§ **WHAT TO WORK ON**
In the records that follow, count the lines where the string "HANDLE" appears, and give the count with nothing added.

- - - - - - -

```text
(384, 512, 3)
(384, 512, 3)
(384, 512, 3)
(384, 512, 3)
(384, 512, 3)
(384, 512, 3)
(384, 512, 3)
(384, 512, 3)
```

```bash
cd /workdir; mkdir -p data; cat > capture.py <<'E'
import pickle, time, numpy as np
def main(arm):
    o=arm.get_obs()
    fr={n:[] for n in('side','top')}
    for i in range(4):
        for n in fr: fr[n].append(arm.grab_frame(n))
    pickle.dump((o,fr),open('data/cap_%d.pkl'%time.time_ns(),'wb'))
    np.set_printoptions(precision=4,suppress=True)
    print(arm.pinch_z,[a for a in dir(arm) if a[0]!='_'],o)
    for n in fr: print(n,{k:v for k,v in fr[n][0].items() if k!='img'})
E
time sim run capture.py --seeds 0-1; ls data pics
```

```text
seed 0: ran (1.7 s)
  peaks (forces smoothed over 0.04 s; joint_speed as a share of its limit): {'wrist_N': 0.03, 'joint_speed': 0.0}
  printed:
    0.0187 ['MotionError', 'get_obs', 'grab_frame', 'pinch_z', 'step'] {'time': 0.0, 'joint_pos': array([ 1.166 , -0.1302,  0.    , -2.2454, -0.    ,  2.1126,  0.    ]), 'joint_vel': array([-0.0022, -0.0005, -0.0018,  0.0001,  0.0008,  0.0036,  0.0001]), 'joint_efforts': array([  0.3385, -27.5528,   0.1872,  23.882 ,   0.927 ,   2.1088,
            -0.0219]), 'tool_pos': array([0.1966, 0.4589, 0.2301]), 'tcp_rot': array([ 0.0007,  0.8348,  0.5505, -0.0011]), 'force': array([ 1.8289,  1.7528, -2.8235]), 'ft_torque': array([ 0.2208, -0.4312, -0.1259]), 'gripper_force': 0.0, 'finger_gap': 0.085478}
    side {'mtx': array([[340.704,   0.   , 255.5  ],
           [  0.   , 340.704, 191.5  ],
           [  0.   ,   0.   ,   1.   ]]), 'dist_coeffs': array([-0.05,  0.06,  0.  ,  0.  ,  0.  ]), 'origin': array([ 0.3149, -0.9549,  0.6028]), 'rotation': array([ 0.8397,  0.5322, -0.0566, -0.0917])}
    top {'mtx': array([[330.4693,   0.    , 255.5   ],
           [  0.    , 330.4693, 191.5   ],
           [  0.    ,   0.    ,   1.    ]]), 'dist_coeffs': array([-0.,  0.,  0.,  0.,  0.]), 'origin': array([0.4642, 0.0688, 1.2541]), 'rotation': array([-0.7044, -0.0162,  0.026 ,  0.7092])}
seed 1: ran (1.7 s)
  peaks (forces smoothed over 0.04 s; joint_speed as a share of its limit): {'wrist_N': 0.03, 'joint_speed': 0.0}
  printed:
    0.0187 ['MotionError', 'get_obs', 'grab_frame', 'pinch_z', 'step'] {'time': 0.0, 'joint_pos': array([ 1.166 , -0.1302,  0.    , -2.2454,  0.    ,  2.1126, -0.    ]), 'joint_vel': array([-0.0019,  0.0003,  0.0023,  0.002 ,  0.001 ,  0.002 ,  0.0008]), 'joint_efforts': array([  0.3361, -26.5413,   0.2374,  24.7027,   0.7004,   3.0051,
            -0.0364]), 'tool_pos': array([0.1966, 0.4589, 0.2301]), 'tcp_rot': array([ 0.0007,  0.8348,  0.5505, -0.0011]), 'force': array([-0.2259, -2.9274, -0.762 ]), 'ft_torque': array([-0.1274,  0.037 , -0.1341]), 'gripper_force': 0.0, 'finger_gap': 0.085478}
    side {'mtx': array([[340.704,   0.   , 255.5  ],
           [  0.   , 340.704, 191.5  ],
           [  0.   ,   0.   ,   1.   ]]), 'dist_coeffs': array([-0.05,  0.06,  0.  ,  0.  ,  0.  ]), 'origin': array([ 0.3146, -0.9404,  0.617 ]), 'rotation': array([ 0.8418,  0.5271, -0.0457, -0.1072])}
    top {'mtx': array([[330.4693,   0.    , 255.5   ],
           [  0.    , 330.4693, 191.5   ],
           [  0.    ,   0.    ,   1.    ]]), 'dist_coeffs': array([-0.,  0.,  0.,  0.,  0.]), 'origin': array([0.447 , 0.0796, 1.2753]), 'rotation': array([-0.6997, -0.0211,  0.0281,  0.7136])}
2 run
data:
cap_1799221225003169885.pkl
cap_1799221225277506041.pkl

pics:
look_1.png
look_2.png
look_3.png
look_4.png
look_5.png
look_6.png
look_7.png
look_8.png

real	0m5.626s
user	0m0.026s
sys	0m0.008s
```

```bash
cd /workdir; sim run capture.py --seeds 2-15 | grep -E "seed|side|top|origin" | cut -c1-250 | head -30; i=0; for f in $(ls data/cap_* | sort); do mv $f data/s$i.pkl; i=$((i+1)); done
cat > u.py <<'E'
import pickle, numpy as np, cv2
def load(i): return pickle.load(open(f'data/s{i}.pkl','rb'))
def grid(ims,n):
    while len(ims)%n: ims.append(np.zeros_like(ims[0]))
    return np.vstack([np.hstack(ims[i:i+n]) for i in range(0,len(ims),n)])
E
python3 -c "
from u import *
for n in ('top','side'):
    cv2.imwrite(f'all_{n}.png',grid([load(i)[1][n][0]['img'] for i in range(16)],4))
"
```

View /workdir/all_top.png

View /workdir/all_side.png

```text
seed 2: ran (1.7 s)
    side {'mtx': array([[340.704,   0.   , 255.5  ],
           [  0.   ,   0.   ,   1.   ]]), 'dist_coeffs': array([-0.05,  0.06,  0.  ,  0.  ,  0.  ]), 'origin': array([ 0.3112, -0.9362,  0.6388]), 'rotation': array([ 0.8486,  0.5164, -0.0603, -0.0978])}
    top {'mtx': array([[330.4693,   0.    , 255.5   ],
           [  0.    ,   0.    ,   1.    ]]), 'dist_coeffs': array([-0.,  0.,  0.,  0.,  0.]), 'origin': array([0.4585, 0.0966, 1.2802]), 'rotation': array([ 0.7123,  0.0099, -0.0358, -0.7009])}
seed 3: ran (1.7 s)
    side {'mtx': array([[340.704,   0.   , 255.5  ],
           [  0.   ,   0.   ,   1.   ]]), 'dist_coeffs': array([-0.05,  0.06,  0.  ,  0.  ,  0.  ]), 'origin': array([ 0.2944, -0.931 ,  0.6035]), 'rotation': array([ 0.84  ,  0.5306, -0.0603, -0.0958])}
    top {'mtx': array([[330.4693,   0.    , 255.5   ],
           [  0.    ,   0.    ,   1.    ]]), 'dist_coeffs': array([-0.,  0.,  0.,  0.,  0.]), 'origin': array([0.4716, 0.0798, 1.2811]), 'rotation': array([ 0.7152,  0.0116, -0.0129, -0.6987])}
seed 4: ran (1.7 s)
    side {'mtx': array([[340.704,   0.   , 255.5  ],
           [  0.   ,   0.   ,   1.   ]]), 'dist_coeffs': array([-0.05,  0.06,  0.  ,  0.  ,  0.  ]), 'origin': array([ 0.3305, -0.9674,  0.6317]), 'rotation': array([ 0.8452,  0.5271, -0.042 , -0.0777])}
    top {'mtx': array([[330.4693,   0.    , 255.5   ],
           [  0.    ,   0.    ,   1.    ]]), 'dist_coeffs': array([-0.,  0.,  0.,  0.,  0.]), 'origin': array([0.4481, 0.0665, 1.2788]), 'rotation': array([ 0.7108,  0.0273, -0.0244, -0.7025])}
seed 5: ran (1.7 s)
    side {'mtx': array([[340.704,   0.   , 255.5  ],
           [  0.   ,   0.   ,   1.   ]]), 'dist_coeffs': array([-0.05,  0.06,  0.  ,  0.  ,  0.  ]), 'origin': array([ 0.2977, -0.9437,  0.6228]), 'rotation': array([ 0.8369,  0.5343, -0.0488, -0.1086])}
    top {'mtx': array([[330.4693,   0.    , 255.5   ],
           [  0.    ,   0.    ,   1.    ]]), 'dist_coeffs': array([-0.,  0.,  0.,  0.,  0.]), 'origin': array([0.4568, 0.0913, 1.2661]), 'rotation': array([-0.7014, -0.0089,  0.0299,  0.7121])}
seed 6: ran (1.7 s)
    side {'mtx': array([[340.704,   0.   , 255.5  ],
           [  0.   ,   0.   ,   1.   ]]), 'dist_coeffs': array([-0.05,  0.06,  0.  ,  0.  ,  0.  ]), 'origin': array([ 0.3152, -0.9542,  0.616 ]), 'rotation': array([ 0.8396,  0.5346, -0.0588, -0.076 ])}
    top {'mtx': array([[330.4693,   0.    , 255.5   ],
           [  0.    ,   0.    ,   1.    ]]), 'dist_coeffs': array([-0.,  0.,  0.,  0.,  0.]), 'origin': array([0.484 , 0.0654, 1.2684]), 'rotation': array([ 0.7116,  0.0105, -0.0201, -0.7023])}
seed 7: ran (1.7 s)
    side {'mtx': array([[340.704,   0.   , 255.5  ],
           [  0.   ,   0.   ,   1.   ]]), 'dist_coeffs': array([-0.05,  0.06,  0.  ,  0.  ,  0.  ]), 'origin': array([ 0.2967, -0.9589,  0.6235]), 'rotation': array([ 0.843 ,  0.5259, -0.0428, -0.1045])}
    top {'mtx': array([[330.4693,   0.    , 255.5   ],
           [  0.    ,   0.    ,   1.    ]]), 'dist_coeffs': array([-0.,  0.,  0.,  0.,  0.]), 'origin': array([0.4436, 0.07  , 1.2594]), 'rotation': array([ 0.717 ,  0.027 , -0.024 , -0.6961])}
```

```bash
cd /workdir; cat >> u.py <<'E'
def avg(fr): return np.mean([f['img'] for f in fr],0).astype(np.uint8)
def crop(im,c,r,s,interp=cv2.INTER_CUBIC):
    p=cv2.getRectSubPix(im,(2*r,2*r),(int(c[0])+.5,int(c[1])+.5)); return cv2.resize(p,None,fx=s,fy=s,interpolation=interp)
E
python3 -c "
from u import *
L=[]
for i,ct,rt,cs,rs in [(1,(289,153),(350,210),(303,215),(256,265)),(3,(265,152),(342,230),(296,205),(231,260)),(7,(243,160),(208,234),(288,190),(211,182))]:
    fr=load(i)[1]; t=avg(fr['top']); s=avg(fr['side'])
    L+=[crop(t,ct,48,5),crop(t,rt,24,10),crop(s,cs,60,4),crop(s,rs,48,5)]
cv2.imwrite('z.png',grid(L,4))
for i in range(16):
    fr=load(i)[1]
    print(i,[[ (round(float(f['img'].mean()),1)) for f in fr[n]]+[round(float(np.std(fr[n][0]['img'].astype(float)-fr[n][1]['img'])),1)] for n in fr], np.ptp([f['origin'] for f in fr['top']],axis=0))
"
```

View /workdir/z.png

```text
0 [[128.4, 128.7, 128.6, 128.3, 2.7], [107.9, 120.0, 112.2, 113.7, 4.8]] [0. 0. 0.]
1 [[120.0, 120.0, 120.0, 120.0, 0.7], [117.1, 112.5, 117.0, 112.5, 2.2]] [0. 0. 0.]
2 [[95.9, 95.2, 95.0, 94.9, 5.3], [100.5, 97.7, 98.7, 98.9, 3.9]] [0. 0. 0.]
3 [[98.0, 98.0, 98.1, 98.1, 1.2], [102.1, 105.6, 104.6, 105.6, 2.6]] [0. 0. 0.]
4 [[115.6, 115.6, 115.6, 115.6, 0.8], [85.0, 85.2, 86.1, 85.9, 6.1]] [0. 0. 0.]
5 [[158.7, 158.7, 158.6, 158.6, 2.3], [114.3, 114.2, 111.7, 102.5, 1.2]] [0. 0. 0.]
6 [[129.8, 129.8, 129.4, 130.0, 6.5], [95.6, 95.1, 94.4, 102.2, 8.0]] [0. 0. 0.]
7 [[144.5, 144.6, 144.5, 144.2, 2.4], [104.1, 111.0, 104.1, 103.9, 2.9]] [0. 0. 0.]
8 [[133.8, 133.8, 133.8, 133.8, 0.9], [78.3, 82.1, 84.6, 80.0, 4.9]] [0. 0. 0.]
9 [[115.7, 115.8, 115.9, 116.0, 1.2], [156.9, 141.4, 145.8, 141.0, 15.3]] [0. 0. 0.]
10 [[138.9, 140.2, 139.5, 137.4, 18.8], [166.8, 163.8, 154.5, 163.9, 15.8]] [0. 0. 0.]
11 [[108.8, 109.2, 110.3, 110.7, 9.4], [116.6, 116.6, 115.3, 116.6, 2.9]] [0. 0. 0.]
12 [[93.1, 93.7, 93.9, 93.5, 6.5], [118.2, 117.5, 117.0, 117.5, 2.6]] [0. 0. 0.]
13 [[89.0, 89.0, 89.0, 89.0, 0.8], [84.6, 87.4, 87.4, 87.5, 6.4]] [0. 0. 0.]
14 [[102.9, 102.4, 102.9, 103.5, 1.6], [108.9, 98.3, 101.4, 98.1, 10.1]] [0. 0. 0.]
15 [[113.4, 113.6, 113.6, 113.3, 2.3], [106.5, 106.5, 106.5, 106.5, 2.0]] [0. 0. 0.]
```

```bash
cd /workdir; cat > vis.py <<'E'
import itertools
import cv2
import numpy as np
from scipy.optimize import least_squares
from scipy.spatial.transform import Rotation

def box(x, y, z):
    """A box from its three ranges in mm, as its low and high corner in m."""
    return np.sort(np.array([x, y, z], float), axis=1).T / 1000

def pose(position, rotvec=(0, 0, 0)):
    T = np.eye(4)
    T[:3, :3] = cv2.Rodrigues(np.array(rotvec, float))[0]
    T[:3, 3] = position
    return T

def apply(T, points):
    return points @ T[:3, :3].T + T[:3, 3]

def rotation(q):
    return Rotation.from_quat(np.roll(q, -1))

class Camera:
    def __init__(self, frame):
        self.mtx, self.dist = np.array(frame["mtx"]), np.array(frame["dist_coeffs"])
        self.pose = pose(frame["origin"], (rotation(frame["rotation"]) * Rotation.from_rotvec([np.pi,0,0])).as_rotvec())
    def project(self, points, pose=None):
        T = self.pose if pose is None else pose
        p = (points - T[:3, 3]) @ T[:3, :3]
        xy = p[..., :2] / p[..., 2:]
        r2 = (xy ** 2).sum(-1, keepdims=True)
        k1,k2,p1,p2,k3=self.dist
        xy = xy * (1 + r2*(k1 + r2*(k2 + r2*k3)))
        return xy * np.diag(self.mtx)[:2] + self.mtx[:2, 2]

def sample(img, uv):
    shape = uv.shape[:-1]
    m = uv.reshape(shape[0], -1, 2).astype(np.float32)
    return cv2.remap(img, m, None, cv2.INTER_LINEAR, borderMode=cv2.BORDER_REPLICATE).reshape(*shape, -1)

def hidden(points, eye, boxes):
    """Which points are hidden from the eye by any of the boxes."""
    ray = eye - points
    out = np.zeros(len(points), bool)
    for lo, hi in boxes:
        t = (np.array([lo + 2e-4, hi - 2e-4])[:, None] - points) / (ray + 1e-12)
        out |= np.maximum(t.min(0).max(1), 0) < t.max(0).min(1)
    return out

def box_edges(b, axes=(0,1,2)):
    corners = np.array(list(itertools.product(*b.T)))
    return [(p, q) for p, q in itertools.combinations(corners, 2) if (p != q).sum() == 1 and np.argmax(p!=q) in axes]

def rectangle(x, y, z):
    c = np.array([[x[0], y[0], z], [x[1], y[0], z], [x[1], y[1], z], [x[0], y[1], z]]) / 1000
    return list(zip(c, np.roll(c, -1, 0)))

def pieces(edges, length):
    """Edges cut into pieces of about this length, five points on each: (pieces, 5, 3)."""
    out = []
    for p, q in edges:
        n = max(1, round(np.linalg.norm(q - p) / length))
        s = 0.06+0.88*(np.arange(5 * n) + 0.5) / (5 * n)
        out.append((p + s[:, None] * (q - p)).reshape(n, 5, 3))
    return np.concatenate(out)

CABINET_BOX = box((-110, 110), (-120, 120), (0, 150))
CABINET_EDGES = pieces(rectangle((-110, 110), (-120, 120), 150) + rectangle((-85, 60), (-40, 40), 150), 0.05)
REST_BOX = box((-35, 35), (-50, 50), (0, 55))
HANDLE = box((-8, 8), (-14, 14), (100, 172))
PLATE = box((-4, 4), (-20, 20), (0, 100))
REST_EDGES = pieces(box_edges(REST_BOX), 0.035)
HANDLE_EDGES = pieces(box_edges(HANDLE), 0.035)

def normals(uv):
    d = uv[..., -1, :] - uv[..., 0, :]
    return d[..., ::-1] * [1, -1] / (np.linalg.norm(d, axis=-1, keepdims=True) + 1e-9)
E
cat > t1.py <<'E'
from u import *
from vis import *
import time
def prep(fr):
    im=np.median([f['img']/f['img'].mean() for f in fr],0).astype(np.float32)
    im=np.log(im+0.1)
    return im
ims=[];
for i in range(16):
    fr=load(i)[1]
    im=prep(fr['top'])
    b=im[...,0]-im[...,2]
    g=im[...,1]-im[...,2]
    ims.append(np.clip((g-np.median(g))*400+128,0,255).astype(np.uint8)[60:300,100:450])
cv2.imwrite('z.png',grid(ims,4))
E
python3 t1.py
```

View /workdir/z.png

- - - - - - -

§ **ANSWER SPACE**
2